First Quarter 2011 Results of Operations
Please refer to the accompanying tables for detailed comparative data on results of operations and financial results.
The Company reported consolidated net income of $2.5 million, or $0.19 per diluted share for the three months ended March 31, 2011 compared to consolidated net income of $49.0 million, or $3.86 per diluted share for the first quarter of 2010. This $46.5 million decrease was the net result of the following items:
• A decrease in pre-tax gain from FDIC-assisted acquisition of HB of $5.5 million compared to the $98.1 million pre-tax gain from the FDIC-assisted acquisition of Community Bank & Trust in the first quarter of 2010;
• Increase in non-interest expenses by $1.6 million, with $1.0 million of this from the addition of HB; $2.4 million in salaries and benefits; $2.8 million related to OREO and loan related expenses; offset by a $3.2 million decline related to FHLB prepayment fee and a decline in merger related cost of $3.3 million; offset by
• Improved net interest income of $4.2 million due primarily to the improved yields of covered loans and reduced interest expense in both deposits and other borrowings;
• Improved provision for loan losses which decreased by $10.1 million over the comparable quarter as the non-covered SCBT loan portfolio loan losses declined by $11.4 million and the covered loan portfolio loan losses increased by $1.3 million, net of the expected reimbursement from the FDIC;
• Improvement in non-interest income by $6.8 million, including securities gains/losses of $5.9 million, which result from losses recorded in the first quarter of 2010, and $604,000 from the addition of HB in the Georgia franchise;
The Company recorded an after-tax gain on acquisition of $3.6 million or $0.27 per share and incurred $.4 million of merger related expenses, net of tax, or $0.03 per share. On a net operating basis which excludes these items, SCBT would report an operating loss of $0.05 per diluted share for the quarter compared to a net operating loss per share of $0.43 per share for the first quarter of 2010.

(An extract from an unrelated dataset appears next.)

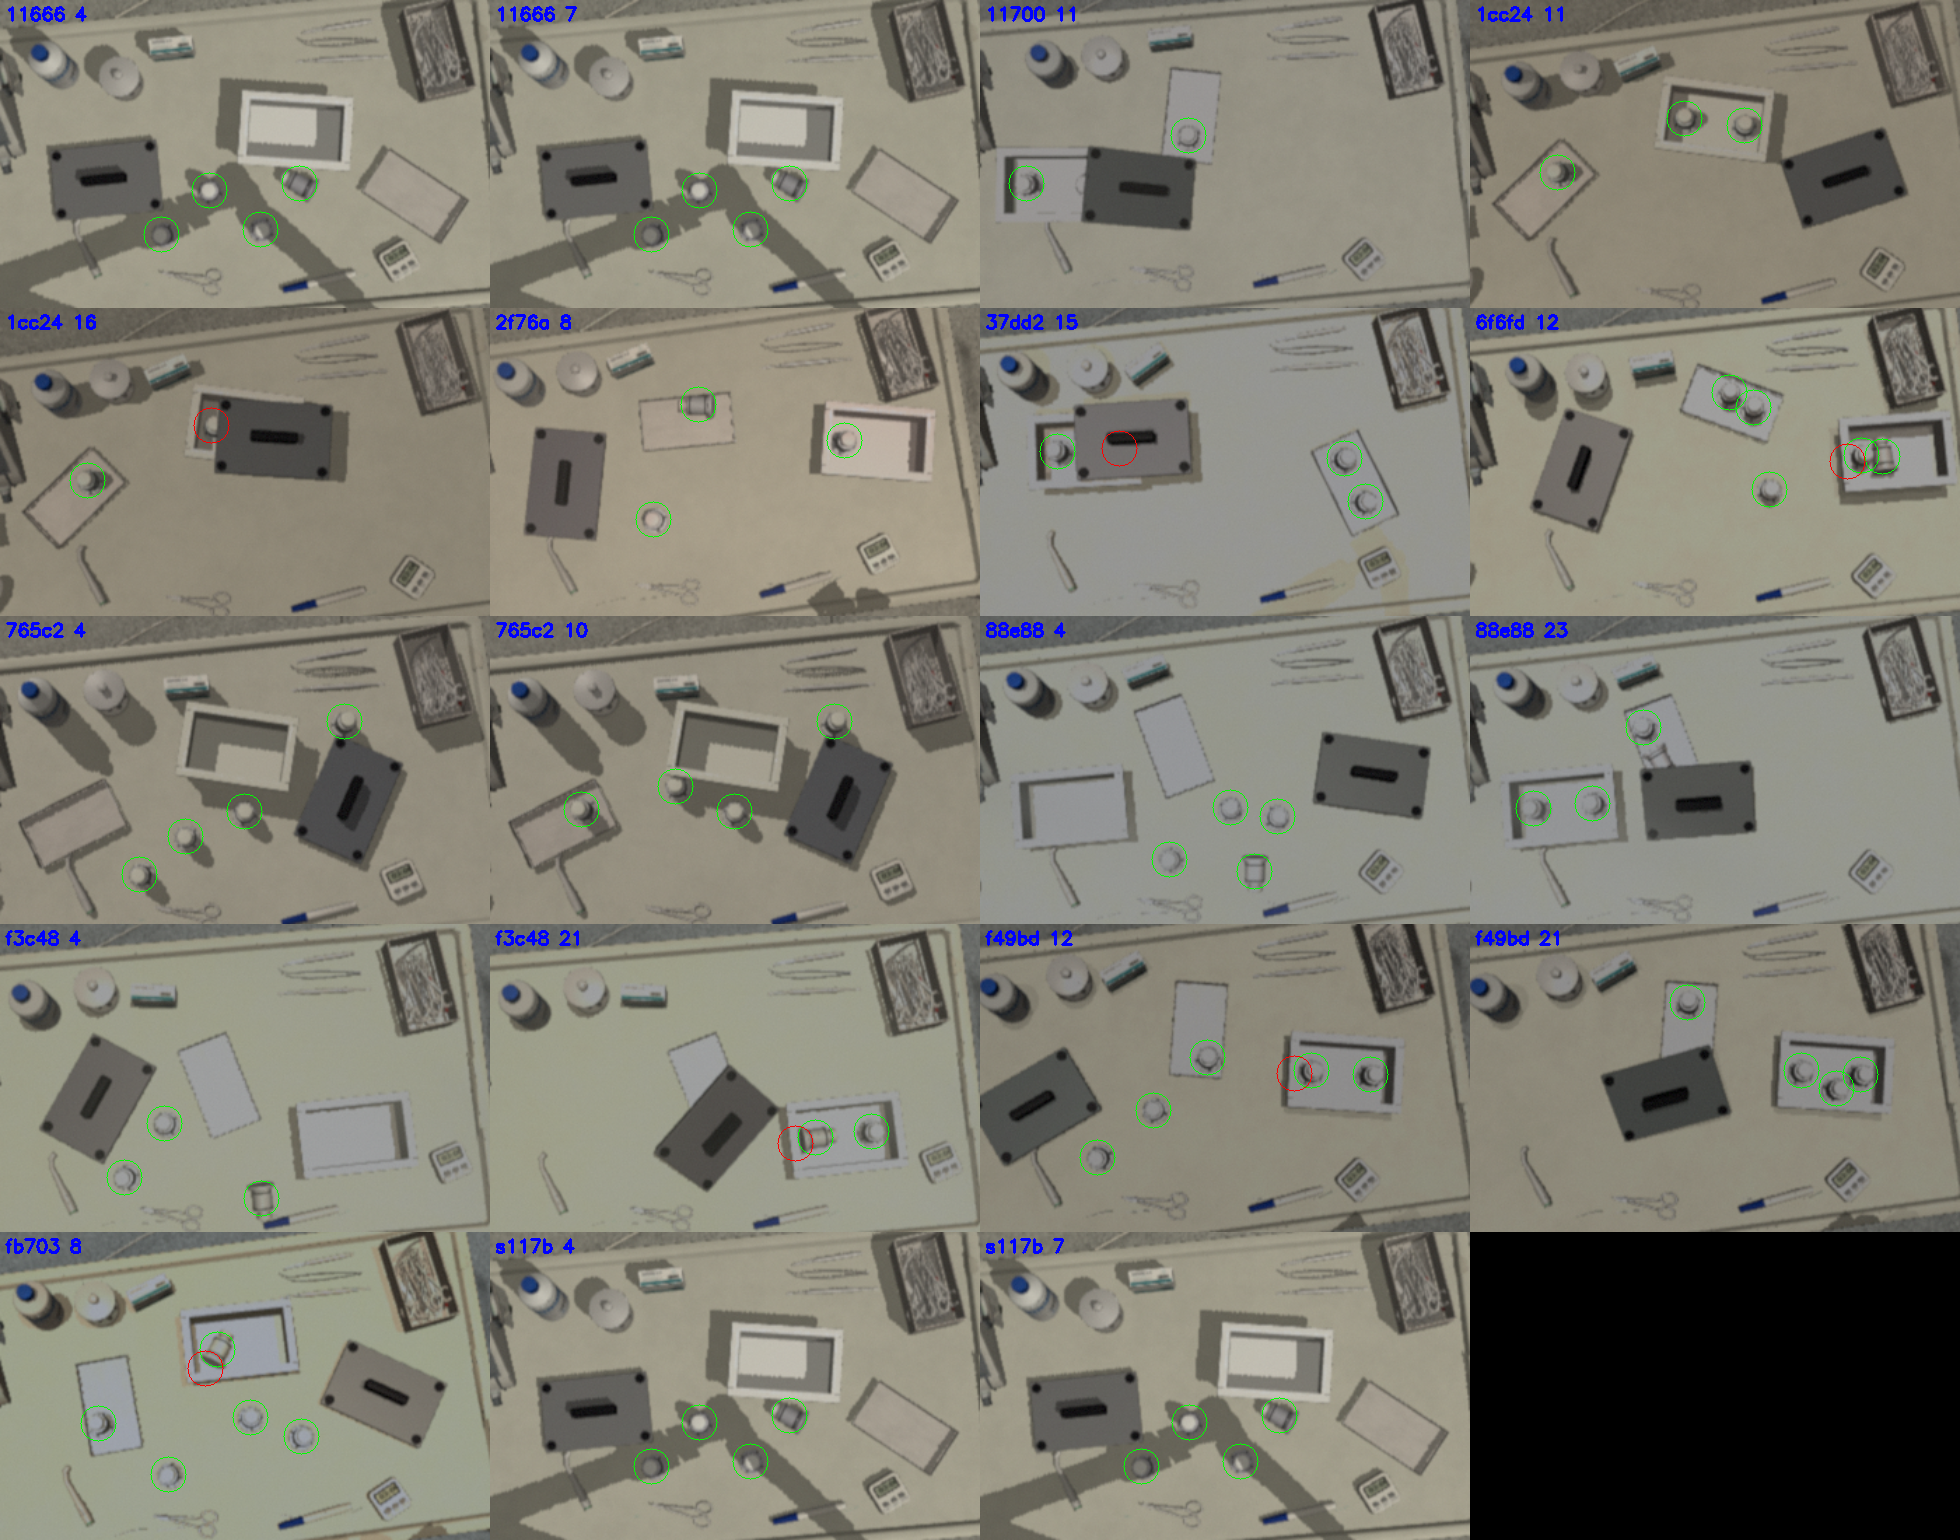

“SCBT had a significant first quarter. We continued to be profitable as we have been for each quarter during this downturn and we also continued to have significant growth,” said Robert R. Hill, Jr., President and CEO. “The acquisition of Habersham Bank in the first quarter further strengthened our position in Georgia. We are very pleased with the progress of its integration and the opportunities it provides. Our bank continues to experience significant customer growth. This has led to continued solid organic growth at SCBT with non-acquired loans up 8% year over year and core deposits (excluding CDs and acquired deposits) up 21.7% year over year and 33.9% in the first quarter. Credit costs remained elevated but improved from prior year and prior quarter, and we continue working to reduce these losses. We are continuing to see positive trends in our 30-89 day past due loans as they remained level from the fourth quarter of 2010 and are down significantly from a year ago. Net charge offs declined from both the prior quarter and the prior year. We are hopeful that these lower past due levels will translate into a lower level of loan losses in the coming quarters. Finally, we further bolstered our capital position by raising $34.7 million equity capital in the first quarter to support our Habersham acquisition and to position us for continued growth opportunities.”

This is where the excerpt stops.